BRAT Diet is an old-school remedy that helps in treating stomach issues for infants. (Image via Unsplash / Abe Livi)

What is the BRAT diet, and why is it so popular?

The BRAT diet (bananas, rice, applesauce, toast) is an age-old remedy for stomach problems like diarrhea.

It is easy to digest and can help relieve symptoms. However, doctors today believe that it is not the best option for treating these diseases.

Have you heard about #BRATDiet? Doctors used to recommend this diet for children with an upset stomach. But now, it’s thought to be very restrictive and unhealthy, do you want to know what you should eat instead? Click on the link:

What is the Pratt diet?

brat diet It’s an acronym for the foods you can eat: bananas, rice, applesauce, and toast.
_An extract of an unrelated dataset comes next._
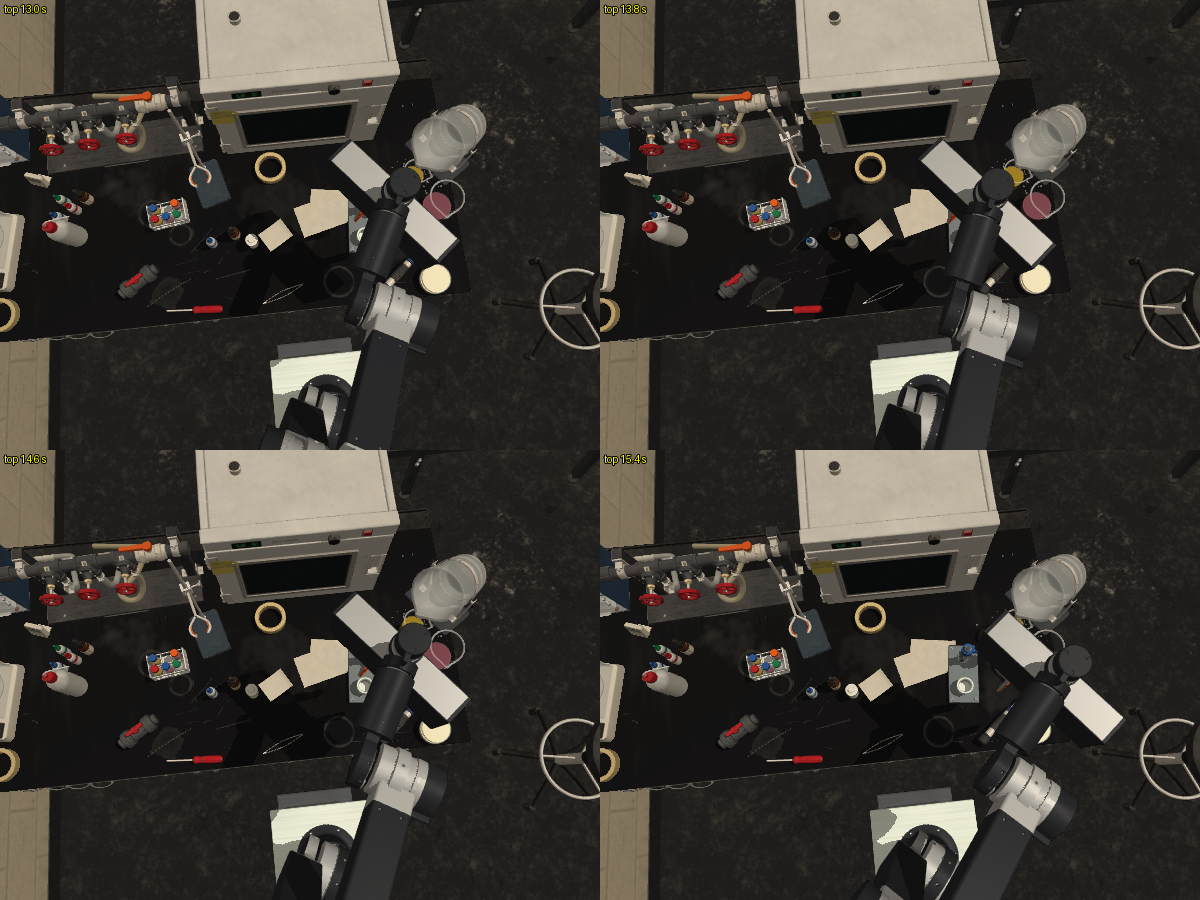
Pediatricians often recommend the BRAT diet infant You suffer from diarrhoea. These bland foods can help soothe stomach aches and make you feel better faster.

While it is useful diet In the short term, eat fewer high-fiber foods and more Sugar Regularly it can lead to unhealthy weight loss and nutrient deficiencies over time.

Benefits of the BRAT diet

A bland diet like BRAT is designed to help you recover from stomach issues. You can also use the diet in other situations, such as after surgeries, where gentle digestion can be beneficial.

In the past, health care providers recommended the use of BRAT to help parents manage acute gastroenteritis in infants. However, the American Academy of Pediatrics (AAP) recommendations not support it.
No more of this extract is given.